It was not seen on the Bolshoi stage during Grigorovich's reign, except for a shortened version that Asaf Messerer produced for his own 80th birthday gala in 1982, but it was danced by Bolshoi dancers at the request of impresarios on foreign tours, particularly by Maya Plisetskaya, Messerer's niece. This thus ensured its preservation in dancers' memory and in performance in spite of disapproval from above.
![]() © Bolshoi Ballet
The continuity between Asaf Messerer, the ballet's creator and his nephew Mikhail Messerer who has both danced in the work and re-staged it on numerous occasions, is mirrored in chains of connection between dancers and between the composers whose work is used. Without Messerer's memory and the chance for him to have staged it within a reasonable time after he last danced in it, it could not have been staged with reliability and fidelity. Notation was not (and is still not) used to any extent in the Soviet Union or Russia, so experience and memories are all the more precious.
![]() © John Ross
The composers form a paper chain link from Lyadov to Rubinstein, to Glazunov, to Shostakovitch, each being master and pupil along the chain. The Romance from Shostakovitch's The Gadfly was added after the inception and his work opens and closes the ballet, but otherwise, the music follows the development of the class in chronological order. Shostakovitch worked closely with Asaf Messerer on the work.

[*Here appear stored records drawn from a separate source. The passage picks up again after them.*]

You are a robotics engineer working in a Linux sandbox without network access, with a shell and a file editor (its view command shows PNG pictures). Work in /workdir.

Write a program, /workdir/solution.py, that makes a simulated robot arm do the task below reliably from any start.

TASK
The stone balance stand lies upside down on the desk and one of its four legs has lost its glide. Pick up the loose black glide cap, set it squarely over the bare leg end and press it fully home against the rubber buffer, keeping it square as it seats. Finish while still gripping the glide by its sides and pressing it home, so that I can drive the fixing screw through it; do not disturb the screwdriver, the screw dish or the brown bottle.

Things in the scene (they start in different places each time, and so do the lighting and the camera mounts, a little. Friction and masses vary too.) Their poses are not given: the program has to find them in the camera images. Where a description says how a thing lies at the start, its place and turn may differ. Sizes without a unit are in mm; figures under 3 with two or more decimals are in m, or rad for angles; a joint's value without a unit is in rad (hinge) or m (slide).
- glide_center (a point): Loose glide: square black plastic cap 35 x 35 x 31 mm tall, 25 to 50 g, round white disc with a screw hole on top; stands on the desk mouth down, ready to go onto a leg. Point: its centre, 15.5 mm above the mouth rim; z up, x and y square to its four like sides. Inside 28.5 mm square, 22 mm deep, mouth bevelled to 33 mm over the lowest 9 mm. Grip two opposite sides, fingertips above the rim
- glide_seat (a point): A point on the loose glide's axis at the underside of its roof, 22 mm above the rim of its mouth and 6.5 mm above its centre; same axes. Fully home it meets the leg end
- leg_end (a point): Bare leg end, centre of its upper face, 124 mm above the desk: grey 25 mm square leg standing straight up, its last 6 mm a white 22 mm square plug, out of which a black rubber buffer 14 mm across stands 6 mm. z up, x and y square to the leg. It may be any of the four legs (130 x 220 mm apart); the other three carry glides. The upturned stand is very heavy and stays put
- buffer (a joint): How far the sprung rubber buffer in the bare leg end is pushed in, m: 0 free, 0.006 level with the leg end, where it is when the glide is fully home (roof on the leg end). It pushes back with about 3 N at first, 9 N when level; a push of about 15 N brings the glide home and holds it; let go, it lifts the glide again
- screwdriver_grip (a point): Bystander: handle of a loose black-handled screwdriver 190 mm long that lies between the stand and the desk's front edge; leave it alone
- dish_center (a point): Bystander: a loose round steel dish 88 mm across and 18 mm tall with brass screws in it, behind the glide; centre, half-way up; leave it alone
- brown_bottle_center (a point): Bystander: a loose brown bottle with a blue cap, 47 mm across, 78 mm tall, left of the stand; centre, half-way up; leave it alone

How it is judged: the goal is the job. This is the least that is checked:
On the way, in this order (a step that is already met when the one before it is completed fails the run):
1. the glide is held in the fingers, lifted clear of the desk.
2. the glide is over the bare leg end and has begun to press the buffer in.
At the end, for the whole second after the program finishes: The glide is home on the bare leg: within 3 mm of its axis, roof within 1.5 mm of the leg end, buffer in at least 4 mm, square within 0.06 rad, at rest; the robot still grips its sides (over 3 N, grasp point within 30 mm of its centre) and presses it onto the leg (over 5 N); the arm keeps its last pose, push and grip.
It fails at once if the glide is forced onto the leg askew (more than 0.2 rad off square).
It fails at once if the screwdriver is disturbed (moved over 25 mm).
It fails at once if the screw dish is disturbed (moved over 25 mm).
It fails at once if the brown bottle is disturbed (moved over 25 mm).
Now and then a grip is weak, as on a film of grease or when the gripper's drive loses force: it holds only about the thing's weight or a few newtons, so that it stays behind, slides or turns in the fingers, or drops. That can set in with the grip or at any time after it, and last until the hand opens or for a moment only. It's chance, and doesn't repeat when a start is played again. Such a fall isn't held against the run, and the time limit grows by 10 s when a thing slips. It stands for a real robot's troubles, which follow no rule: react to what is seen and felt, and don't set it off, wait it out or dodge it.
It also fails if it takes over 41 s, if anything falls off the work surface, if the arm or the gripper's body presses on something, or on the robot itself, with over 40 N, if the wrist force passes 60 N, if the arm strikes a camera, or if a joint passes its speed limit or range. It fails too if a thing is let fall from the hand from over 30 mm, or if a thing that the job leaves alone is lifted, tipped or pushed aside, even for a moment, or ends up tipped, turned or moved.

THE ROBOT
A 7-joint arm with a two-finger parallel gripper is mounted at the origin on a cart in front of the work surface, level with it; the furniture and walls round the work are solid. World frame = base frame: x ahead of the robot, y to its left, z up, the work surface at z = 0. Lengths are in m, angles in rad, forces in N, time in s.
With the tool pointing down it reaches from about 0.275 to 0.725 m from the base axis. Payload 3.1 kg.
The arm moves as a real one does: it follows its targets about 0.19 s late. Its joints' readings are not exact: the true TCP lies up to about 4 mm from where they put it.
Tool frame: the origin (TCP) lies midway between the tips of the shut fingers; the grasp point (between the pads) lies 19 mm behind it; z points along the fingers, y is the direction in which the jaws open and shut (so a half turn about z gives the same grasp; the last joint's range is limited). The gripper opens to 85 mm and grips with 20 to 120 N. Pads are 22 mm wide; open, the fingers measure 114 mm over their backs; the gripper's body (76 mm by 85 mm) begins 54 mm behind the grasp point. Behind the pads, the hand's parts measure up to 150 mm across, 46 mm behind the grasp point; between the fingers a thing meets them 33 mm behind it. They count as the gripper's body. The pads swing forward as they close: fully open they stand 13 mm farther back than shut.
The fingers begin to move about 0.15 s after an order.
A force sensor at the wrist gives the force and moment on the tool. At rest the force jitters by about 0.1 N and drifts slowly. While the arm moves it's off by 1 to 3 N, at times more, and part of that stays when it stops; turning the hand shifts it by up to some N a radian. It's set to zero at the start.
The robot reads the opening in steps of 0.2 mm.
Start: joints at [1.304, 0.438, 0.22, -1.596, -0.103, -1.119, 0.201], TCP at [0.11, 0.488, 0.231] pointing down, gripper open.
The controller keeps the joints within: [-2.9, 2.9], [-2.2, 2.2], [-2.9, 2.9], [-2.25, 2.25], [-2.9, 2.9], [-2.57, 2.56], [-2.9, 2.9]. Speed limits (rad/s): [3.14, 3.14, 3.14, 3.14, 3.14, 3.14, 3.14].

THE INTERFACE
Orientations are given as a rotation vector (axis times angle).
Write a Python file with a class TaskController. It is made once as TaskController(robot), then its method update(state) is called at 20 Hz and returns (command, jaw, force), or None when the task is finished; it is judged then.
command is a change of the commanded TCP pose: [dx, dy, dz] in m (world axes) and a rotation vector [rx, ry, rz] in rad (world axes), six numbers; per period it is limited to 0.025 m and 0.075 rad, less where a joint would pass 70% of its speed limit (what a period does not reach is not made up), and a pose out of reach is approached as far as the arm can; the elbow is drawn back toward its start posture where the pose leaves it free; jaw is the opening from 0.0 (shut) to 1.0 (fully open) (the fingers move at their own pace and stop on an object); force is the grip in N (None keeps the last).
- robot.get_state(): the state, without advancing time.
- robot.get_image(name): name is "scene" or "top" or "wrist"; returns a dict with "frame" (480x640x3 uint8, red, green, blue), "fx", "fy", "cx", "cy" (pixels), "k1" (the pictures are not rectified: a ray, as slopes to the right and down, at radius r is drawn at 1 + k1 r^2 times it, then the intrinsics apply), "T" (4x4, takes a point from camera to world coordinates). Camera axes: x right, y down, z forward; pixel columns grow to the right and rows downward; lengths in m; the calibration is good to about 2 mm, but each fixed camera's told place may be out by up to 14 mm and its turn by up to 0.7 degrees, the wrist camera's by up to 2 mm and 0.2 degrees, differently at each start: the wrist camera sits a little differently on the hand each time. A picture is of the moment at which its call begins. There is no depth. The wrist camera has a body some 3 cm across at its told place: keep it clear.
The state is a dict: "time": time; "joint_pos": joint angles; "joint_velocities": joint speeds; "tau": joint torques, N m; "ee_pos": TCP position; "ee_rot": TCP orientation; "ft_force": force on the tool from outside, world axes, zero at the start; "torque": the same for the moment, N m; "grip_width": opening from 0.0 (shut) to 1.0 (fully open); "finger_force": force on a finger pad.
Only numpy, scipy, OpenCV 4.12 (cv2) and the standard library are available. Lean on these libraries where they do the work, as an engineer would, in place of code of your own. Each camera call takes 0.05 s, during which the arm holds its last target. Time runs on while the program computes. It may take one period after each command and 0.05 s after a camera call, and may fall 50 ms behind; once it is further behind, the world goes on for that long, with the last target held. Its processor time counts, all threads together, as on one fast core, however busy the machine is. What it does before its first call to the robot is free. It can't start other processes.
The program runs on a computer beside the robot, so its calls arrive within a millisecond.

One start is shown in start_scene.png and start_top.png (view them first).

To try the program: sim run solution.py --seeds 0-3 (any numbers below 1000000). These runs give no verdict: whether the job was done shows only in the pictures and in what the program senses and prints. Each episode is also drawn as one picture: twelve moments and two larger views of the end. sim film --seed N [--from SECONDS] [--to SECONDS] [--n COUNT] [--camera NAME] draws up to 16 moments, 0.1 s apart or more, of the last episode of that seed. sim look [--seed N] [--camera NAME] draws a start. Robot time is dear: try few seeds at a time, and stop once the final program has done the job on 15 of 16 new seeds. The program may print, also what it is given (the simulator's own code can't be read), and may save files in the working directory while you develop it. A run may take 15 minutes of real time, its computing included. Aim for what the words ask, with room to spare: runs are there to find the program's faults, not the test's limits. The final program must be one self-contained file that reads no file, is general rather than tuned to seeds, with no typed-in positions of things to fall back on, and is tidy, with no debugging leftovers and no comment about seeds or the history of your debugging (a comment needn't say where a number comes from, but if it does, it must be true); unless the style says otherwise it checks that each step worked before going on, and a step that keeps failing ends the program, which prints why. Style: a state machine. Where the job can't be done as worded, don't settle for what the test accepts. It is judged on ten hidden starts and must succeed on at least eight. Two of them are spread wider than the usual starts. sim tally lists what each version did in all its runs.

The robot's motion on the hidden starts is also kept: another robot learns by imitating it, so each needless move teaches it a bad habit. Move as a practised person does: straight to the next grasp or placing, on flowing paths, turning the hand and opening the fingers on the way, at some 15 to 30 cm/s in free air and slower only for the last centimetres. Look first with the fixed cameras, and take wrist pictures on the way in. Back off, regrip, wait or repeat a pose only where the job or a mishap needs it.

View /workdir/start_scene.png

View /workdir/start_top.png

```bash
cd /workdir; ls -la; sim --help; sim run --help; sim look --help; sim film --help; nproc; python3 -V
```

Class Concert, as well as chronicling the universal structure of a ballet class, aimed to take the dancers back to the purity of the Moscow style and concentrates on precision and cleanliness of footwork, placing, a lightness in the upper body, expressive gesture, especially ports de bras, and turnout. It can easily be forgotten, when attitudes towards the Bolshoi can degenerate into clichés of bravura brashness, that such details of technique are as important as at the Kirov/Maryinsky who are more usually associated with purity and classicism.
![]() © Bolshoi Ballet
This is a paper chain that looks as if it will decorate this exciting Bolshoi season with due honour.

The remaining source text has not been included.